Happy Monday! I’m back in the school building, or at least adjacent to it in one of the “learning cottages” (what they’re calling the portable buildings) where our classes will be held this year. In the meantime, I am still doing the Patreon thing.

  1. Jimi Hendrix, “Fire”: Brother Clyde was telling me a story from Woodstock ’99 yesterday, about how they handed out candles to everyone and everyone immediately started setting things on fire. They asked the Red Hot Chili Peppers, of all people, to calm the crowd, but instead the band ripped into this song.
  2. Buddy Guy (Featuring Jason Isbell), “Gunsmoke Blues”: Too topical. Far too timely. It’s always too timely when you’re talking about gun violence in America, but Buddy Guy does it beautifully.
  3. The Clash, “Spanish Bombs”: Poor AndalucĂ­a.
  4. Colin Hay, “Beautiful World”: Yes, I originally heard this acoustic version on Scrubs, like so many other people. Doesn’t matter, it’s still amazing and beautiful.
  5. Th’ Legendary Shack Shakers, “The Ballad of Speedy Atkins”: Psychobilly at its finest.
  6. Tom Waits, “No One Knows I’m Gone”: I’m still waiting to hear the version of this song my brother recorded, but I think it probably still needs vocals from his vocalist on it.
  7. Andrew Bird, “Not A Robot, But A Ghost”: Either way, Mystery Inc is on the case!
  8. Paul McCartney, “Try Not To Cry”: A McCartney rave up, because why not?
  9. Frank Turner, “Silent Key”: We’re fairly certain at least a couple of the astronauts from the doomed Challenger space shuttle survived the explosion that destroyed the shuttle, because their personal egress air packs (PEAPs) were used. There is no indication they radioed to let anyone know they were still alive in freefall, but it’s still a touching song.
  10. Loose Fur, “Laminated Cat”: Please do not laminate your cats. They do not like it.

Playlist #45

It’s a classic rock sorta Monday. Make sure to follow me on Patreon, where I’m starting work on March’s exclusive song!

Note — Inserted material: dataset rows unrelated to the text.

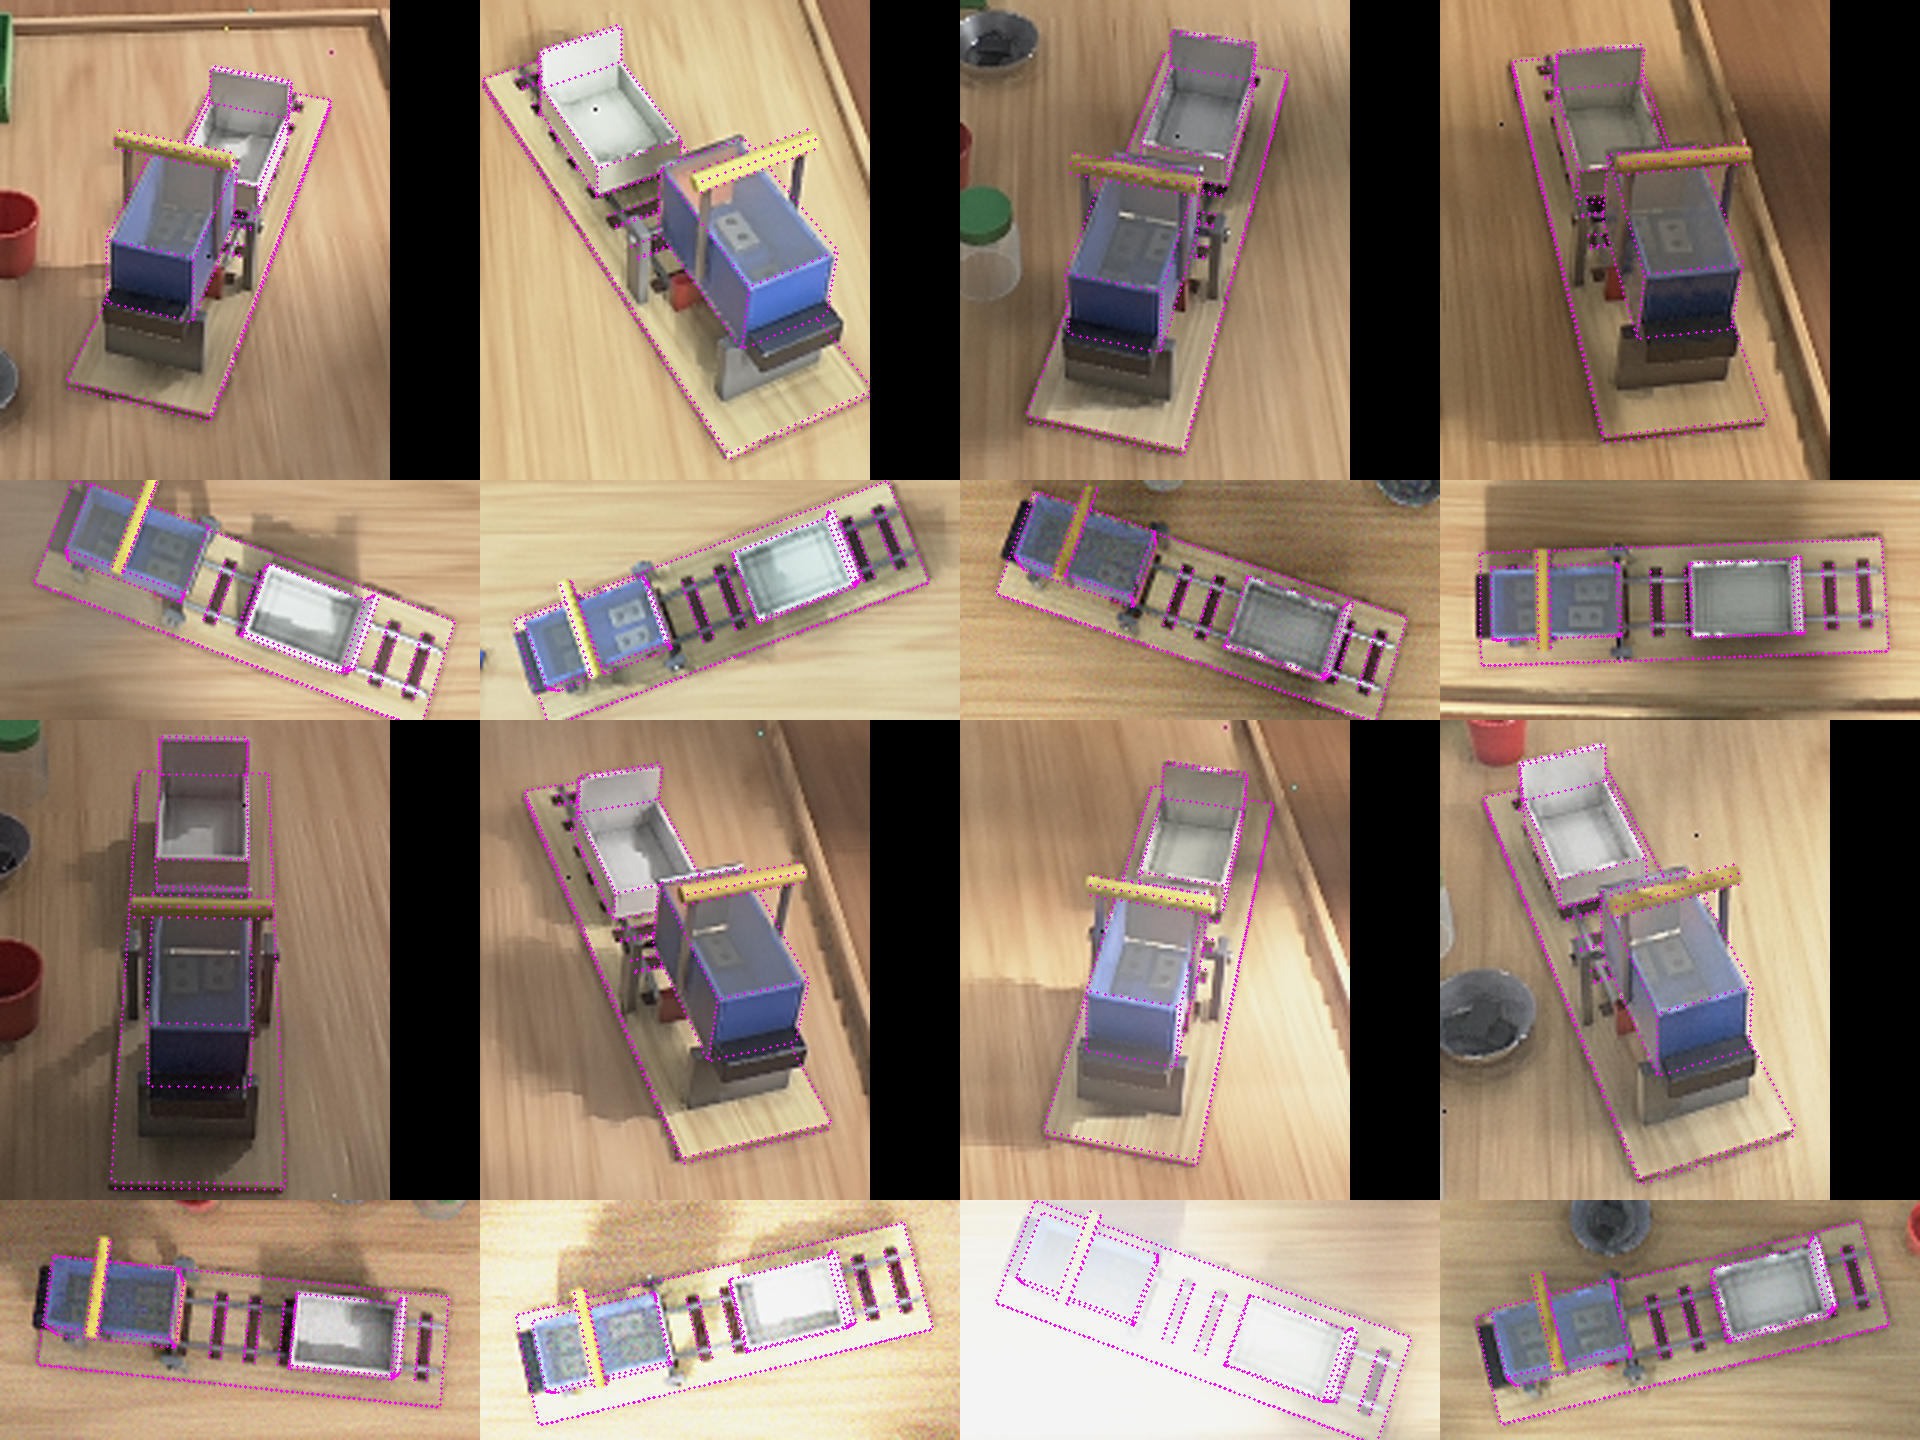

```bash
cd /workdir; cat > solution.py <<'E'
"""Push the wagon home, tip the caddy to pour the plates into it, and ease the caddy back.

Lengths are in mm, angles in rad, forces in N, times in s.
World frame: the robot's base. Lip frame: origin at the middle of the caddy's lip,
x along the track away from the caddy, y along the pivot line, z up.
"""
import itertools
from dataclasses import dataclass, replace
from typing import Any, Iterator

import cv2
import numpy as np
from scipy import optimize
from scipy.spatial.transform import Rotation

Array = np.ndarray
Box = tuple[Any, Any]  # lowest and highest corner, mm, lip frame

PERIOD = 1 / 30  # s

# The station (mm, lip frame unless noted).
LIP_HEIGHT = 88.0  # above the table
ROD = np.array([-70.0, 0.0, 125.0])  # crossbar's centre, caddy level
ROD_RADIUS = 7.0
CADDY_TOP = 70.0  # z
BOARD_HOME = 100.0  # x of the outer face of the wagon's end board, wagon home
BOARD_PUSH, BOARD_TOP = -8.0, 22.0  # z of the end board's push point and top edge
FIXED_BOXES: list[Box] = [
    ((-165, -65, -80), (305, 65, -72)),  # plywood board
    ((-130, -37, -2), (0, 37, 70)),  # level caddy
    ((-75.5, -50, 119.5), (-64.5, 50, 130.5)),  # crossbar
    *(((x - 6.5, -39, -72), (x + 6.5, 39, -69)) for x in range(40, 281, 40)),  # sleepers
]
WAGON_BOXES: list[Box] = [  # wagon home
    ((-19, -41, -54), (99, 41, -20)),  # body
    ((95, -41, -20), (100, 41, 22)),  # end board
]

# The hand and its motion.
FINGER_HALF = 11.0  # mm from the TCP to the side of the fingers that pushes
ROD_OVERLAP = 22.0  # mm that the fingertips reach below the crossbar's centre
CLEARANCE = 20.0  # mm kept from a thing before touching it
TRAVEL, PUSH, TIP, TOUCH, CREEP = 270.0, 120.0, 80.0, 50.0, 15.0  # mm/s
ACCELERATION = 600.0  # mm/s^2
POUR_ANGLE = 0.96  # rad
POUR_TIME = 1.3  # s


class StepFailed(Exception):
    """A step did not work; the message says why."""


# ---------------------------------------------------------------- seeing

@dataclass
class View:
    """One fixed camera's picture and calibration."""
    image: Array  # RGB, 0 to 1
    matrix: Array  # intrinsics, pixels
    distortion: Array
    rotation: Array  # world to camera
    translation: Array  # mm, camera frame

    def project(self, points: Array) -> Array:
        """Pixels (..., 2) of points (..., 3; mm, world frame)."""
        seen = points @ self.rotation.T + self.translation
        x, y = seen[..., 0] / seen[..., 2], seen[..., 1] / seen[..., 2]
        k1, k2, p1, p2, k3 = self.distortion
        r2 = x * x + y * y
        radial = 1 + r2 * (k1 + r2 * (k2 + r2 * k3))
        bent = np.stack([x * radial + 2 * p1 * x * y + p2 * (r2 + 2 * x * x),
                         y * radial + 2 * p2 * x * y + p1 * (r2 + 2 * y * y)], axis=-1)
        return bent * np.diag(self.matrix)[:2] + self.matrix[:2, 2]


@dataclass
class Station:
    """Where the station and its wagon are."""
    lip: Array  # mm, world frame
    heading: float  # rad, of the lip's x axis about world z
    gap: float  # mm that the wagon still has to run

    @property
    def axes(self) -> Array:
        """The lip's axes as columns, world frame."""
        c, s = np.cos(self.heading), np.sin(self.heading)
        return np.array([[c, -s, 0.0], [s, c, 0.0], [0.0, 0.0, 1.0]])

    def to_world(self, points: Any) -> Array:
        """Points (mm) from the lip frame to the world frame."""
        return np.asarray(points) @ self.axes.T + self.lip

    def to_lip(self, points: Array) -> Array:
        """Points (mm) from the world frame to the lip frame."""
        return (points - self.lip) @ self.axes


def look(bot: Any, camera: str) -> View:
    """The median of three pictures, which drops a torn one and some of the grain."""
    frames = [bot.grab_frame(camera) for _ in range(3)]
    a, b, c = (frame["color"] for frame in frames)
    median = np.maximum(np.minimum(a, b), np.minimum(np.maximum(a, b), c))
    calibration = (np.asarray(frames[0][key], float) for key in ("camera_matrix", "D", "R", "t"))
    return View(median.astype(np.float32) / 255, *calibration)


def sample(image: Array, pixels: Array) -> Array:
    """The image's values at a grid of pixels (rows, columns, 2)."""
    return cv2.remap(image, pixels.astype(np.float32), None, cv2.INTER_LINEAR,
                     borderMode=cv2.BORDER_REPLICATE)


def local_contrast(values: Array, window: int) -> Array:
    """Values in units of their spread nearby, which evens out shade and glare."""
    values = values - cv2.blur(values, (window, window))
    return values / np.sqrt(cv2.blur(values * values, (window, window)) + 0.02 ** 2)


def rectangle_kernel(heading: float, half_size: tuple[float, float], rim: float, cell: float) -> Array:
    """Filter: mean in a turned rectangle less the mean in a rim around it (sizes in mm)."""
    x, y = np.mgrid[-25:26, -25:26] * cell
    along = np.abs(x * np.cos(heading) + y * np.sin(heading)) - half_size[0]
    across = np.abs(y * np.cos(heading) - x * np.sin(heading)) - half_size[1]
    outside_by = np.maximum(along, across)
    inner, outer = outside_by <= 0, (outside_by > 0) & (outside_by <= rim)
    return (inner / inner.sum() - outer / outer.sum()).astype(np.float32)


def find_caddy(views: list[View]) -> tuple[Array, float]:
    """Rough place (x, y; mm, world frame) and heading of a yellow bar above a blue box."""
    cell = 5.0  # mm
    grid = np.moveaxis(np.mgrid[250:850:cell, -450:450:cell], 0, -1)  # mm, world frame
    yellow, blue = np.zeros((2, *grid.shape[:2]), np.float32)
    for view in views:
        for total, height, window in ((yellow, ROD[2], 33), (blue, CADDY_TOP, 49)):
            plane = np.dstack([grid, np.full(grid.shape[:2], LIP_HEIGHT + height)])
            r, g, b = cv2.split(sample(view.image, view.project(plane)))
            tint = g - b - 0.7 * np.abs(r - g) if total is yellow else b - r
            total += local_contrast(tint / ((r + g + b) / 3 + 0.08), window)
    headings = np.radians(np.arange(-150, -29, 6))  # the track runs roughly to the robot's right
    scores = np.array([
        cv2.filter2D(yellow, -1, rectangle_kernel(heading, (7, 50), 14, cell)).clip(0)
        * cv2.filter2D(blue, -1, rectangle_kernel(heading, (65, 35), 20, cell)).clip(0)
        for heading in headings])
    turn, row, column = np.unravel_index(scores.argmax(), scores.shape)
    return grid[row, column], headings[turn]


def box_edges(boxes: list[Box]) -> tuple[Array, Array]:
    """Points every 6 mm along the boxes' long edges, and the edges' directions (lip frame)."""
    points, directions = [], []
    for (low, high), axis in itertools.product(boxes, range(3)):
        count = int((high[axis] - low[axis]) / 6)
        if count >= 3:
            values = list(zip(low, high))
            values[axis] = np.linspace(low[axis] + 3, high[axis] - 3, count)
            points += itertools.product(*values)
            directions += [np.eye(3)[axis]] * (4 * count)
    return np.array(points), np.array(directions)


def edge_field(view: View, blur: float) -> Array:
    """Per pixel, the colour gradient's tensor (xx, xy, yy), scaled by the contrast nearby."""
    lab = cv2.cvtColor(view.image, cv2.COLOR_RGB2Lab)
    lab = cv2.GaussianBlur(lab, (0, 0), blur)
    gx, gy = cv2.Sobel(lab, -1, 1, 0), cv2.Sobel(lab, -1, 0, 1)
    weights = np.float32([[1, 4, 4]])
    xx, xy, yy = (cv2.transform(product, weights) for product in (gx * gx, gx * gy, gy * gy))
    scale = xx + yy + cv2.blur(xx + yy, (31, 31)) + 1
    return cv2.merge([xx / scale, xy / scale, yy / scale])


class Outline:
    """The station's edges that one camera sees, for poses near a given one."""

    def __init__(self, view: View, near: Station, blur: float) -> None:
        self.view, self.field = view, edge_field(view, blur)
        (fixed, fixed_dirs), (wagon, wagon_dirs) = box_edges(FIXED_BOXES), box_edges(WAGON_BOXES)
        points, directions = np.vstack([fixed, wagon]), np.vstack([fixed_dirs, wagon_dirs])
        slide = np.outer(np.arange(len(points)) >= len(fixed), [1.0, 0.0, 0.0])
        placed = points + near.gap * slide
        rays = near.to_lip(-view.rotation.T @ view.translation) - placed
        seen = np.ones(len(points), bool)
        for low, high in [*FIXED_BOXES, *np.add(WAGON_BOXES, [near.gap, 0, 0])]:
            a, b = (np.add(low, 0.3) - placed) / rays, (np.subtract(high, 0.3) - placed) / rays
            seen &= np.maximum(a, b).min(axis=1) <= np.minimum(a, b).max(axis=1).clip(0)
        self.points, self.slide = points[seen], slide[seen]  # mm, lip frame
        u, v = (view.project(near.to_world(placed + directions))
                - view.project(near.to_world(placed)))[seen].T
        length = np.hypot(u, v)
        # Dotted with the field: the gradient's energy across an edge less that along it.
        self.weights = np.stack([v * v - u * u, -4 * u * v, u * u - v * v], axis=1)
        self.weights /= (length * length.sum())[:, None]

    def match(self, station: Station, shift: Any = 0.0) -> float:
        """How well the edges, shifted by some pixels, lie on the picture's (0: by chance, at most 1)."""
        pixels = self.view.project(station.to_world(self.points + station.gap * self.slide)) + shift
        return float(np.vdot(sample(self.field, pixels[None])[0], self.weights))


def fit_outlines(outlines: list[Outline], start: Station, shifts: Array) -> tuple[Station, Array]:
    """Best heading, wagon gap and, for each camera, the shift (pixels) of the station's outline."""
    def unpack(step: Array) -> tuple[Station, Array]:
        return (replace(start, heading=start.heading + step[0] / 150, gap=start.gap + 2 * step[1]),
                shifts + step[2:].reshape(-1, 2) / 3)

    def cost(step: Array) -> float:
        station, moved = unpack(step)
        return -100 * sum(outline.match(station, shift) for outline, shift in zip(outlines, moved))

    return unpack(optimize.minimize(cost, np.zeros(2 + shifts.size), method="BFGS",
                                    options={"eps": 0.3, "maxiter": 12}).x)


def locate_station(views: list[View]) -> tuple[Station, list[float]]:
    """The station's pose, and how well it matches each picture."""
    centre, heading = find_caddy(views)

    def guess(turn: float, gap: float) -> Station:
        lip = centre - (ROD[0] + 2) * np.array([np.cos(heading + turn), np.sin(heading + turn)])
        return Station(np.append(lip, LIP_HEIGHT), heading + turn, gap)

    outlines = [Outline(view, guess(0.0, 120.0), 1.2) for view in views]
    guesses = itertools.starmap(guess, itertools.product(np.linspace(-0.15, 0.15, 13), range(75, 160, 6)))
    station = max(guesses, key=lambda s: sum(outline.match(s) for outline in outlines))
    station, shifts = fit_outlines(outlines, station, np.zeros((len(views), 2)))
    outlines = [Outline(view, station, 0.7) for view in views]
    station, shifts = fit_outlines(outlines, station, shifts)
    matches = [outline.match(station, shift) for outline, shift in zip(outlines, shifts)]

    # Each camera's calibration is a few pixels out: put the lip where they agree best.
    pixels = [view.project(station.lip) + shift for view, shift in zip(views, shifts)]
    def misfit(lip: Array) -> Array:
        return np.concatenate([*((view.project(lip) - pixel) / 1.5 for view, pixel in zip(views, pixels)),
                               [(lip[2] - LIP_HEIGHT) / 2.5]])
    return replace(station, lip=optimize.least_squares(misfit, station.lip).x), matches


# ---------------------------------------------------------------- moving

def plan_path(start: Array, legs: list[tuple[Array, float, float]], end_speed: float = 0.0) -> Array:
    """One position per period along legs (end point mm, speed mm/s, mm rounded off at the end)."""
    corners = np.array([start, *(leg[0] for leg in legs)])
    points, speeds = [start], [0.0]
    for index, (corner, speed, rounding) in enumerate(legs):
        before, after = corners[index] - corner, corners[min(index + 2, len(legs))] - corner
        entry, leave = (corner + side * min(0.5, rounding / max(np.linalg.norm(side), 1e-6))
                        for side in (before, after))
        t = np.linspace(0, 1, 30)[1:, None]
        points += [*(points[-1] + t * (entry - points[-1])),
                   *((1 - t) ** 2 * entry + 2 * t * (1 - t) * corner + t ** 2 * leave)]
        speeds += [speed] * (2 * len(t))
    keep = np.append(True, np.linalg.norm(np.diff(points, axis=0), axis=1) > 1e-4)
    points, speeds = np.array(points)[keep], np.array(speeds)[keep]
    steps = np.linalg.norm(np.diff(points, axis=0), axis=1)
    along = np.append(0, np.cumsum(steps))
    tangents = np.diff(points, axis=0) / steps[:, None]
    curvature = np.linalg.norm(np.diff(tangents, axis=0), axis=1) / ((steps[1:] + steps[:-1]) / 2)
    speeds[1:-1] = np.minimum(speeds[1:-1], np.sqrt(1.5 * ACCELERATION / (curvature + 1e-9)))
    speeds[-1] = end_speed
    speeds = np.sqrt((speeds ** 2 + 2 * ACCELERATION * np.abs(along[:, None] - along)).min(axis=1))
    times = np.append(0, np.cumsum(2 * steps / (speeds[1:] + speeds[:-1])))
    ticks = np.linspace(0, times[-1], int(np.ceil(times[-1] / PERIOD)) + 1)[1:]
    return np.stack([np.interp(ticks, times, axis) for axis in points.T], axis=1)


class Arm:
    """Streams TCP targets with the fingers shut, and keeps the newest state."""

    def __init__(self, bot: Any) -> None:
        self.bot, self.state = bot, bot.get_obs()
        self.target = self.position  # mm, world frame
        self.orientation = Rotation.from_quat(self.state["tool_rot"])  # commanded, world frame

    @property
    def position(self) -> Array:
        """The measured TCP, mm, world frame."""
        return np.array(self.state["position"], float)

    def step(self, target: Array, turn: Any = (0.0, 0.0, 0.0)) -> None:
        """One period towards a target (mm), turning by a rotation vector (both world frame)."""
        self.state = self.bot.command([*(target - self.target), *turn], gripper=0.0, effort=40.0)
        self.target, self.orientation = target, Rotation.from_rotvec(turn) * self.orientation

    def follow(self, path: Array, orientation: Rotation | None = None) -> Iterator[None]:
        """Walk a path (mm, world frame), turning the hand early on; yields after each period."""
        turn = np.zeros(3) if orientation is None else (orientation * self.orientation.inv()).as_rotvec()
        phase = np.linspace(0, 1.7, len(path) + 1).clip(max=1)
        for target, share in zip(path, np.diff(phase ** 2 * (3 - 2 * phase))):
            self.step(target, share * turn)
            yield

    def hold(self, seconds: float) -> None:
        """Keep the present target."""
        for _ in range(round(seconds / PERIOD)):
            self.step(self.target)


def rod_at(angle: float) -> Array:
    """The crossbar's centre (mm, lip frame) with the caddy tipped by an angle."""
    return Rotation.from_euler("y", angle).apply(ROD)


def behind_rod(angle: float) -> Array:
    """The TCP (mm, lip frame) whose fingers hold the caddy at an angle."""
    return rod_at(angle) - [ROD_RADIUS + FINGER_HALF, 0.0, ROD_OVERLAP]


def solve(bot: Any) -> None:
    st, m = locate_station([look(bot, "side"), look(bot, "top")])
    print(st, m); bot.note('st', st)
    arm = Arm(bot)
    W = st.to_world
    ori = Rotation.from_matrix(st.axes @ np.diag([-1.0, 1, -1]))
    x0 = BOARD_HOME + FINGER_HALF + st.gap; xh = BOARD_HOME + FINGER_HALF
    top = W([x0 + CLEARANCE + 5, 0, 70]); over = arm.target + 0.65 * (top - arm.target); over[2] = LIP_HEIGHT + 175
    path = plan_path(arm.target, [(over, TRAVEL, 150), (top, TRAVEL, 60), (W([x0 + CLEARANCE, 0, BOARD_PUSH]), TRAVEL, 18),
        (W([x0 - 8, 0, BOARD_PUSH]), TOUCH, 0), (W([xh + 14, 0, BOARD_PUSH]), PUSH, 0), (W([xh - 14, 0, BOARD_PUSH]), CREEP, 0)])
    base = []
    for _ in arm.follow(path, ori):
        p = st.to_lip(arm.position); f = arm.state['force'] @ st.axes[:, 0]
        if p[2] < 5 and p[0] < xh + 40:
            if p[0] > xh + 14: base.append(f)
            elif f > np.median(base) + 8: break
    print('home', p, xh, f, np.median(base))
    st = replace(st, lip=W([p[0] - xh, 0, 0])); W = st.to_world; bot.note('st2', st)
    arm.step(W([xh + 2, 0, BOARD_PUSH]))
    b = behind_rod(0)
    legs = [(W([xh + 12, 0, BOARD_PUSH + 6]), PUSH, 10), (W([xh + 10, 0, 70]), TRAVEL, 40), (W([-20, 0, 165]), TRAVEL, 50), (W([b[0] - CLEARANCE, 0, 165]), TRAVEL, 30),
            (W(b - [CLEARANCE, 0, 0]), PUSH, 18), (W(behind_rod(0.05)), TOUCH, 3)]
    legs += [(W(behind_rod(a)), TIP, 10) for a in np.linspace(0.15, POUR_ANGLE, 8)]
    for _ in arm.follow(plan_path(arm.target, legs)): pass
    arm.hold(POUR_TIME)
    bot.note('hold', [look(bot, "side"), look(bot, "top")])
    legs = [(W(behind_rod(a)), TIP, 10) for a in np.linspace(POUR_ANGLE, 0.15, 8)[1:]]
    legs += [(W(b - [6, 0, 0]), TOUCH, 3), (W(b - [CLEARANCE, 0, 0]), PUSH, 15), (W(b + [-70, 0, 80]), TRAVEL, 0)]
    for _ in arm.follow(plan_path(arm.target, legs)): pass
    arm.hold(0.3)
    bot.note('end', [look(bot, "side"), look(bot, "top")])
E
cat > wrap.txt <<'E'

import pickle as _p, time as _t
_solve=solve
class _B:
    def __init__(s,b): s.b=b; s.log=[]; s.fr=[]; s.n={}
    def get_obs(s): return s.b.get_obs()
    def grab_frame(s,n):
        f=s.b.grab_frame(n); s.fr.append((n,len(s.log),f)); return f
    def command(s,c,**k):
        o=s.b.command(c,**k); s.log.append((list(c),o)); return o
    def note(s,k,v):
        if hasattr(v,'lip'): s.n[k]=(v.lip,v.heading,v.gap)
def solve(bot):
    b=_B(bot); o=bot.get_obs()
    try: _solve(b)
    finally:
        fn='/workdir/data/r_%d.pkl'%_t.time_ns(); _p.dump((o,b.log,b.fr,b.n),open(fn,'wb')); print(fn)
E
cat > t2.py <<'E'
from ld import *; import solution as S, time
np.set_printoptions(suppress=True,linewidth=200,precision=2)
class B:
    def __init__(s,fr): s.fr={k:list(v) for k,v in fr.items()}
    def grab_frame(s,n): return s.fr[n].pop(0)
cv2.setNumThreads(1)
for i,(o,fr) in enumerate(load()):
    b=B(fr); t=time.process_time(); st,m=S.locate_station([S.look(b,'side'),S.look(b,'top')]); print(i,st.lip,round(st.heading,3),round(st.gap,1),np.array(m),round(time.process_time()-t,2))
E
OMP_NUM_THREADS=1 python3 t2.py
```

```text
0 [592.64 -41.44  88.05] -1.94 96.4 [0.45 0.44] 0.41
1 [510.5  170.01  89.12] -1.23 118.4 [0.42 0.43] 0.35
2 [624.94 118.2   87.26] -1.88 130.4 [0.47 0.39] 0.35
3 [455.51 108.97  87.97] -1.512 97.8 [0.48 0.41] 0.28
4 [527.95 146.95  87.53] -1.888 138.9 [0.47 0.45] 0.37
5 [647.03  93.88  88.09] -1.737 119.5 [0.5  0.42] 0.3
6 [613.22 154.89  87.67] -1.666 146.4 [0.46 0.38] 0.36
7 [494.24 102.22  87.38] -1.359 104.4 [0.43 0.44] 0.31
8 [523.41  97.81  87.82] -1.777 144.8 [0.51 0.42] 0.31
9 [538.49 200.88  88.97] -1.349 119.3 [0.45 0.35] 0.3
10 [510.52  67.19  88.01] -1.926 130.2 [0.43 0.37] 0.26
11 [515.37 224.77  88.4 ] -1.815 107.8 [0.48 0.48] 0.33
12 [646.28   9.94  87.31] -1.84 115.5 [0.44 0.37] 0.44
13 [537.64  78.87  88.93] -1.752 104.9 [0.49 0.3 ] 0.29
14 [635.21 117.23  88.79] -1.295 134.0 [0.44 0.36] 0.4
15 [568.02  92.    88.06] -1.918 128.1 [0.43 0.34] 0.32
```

  1. Crosby, Stills, Nash, & Young, “Carry On/Questions”: I love the bassline in this song. And that wah pedal solo in the latter part of the song.
  2. Cream, “Badge”: This is clearly a George Harrison song and I won’t be taking any questions.
  3. The Animals, “Gonna Send You Back To Walker”: Who doesn’t love the Animals? No one. And if they do, cut them out of your life. You don’t need that kind of negativity.
  4. Jackson Browne, “These Days”: “Yeah, I’ve been out walking/I don’t do that much talking these days,” the song starts. And just gets better from there. I’ve always preferred the Jackson Browne version to the Nico version. Your mileage may vary.
  5. Led Zeppelin, “Bron-Y-Aur Stomp”: This song does stomp.
  6. Paul McCartney, “Junk”: “Buy, buy says the sign in the shop window/Why, why says the junk on the lawn.”
  7. The Rolling Stones, “Far Away Eyes”: Yeah, it’s goofy and clunky and not even a little bit authentic, but it’s a helluva good time.
  8. The Eagles, “After The Thrill Is Gone”: Over Winter Break, while I was back home in Oklahoma, I played this song with my Dad. He’d never played it on the guitar before somehow.
  9. Grand Funk Railroad, “Some Kind Of Wonderful”: Someone I follow on Twitter was saying yesterday that everyone should have a shout-along song. This one might be mine.
  10. Bruce Springsteen, “Rosalia (Come Out Tonight)”: Or maybe it’s this one. I dunno.